Lawyers for Glenn Straub, the South Florida investor who
bid $90 million for Atlantic City's shuttered Revel Casino Hotel, filed a
bankrupty-court motion seeking a delay in the resumption of the auction for the
property.
The auction, which does not involve open bidding, started
anyway Tuesday morning, said Stuart J. Moskovitz, an attorney for Straub, who
was asked to make a counter offer.
Moskovitz said he doesn't know if Straub will do so -
"until we get information we've requested."
The motion, dated Monday, but not entered on the docket
until Tuesday morning, requested a delay in the auction until Thursday at 9
a.m., for copies of any other bids that were received, and for the U.S. Trustee
to conduct the auction rather than Revel's bankruptcy attorney.

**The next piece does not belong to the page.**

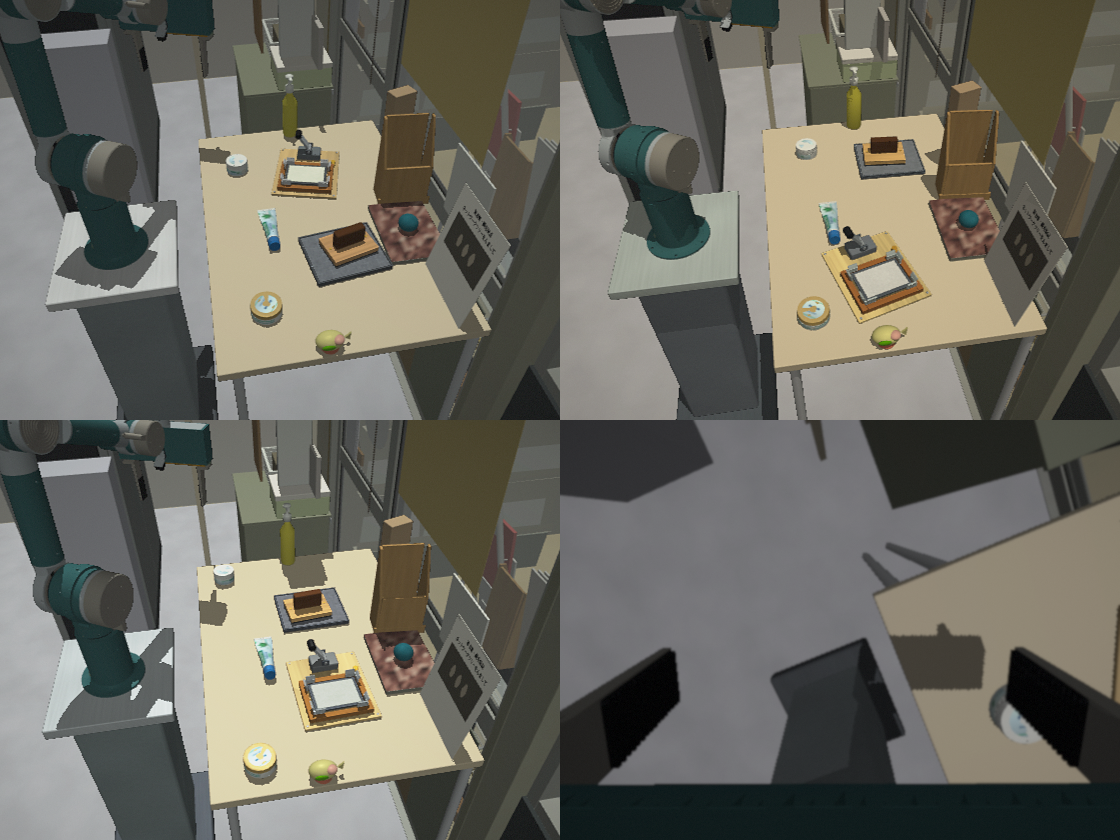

"The lack of transparency here is unheard of,"
Moskovitz said.
However, Straub's company, Polo Country Club North Inc.,
does not likely have the standing it would need in bankruptcy court to make
such demands.
During a Sept. 15 Revel bankruptcy hearing, Judge Gloria
M. Burns told Moskowitz, that the bidder didn't actually have standing in
court.
She accepted input from Straub on the scheduling of the
auction, though, because of the desperate state of the months-long effort to
sell Revel, which generated a single bid, Straub's.
Revel's lead bankruptcy attorney revealed a second
possible bidder in a filing Tuesday. That is Brookfield Asset Management, a
Toronto company that has $181 billion under management.
Brookfield could not be reached for comment.